APU Teams with USC in Groundbreaking Lung Cancer Research

by University Relations

Lung cancer kills more Americans than does any other type of cancer. Arguably one of the worst forms of the disease, lung cancer often goes undiagnosed until it reaches advanced stages, and its resilient and aggressive cells survive most types of chemotherapy while continuing to grow and invade. In recent years, very little progress has been made in —until now.

APU assistant professor of biology and chemistry Melissa LaBonte ’04, Ph.D., in a multidisciplinary collaboration with her husband, Peter Wilson, Ph.D., senior research associate at the Norris Comprehensive Cancer Center, and colleagues at the University of Southern California and the University of California, Davis, is a pioneer in what is rapidly becoming a radical change in the war against cancer. These scientists joined efforts with the common belief that the key to improving the treatment of lung cancer with chemotherapy lies not only in the identification of new drugs, but also in looking at current drugs and identifying why, in some patients, these drugs do work.

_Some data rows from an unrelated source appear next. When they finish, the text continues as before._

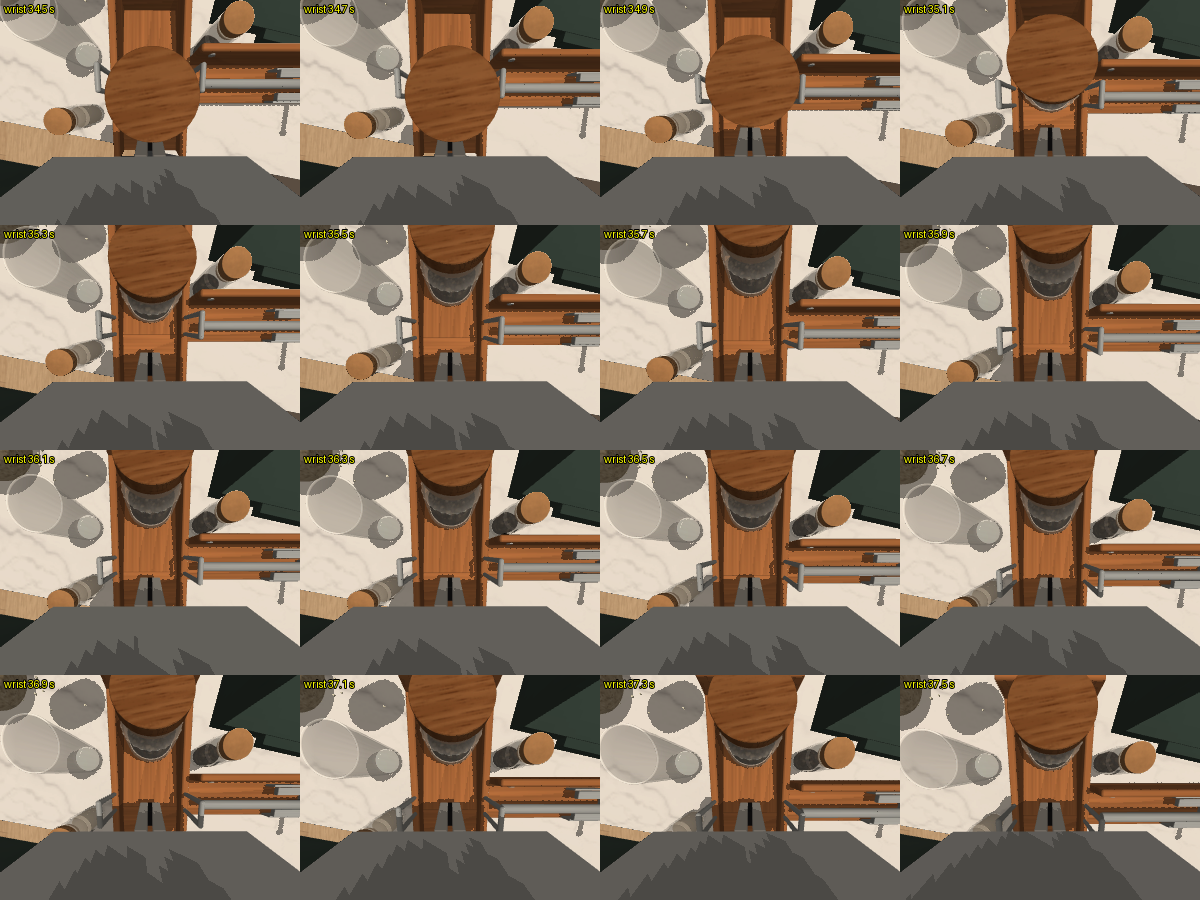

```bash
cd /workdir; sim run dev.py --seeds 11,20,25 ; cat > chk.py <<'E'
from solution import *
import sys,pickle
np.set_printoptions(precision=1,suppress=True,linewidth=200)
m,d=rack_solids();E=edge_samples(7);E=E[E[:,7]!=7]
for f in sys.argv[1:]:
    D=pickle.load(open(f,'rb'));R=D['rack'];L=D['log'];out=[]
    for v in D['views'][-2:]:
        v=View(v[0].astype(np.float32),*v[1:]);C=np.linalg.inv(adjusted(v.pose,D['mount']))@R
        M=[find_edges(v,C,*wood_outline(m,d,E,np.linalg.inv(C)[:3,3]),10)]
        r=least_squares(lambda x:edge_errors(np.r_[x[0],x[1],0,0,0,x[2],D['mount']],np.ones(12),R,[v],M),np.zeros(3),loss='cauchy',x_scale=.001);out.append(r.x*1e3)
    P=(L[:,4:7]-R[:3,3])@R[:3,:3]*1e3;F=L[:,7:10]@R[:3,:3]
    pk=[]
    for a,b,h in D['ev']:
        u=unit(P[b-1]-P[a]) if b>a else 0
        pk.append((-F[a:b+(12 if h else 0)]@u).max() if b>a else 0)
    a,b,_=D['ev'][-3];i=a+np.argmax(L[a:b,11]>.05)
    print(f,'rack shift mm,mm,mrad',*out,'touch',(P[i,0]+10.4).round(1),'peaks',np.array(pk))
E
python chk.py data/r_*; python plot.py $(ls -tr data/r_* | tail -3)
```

This new era of cancer treatment based on “personalized medicine” tailors treatment to individual patients and rejects the one-size-fits-all approach of past chemotherapy. “Every patient should be treated as a unique individual, not only based on specific personal circumstances, but also on the molecular level as well,” said LaBonte. “Every human being has a unique DNA profile, and in a similar way, every cancer is unique and should be treated accordingly. If we can identify the biological reasons why some patients do extremely well during chemotherapy and apply this knowledge in future patient selection strategies, we introduce the possibility of delivering the most effective treatments the first time around and sparing other patients the burden of receiving a type of chemotherapy that does not work.”

Based on this premise, LaBonte and her colleagues began their preclinical research into individual cases of successful chemotherapeutics, and in particular, Pemetrexed, one of the most effective drugs used to treat lung cancer today. Pemetrexed, which shrinks tumors in approximately one in three lung cancer patients, works by inhibiting the cancer cells’ ability to replicate its DNA, the blueprint for every critical function of the cell including survival. If the cancer cell cannot replicate its DNA, or its DNA becomes damaged and is prevented from repairing itself, it cannot survive and replicate; therefore, the growth of the tumor stops and then the tumor shrinks as the cancer cells die. “Although cancer cells often find ways to beat this drug, we identified one way in which they resist Pemetrexed and have demonstrated that we can reverse it, making lung cancer cells that were virtually unaffected by Pemetrexed die very rapidly,” said Wilson.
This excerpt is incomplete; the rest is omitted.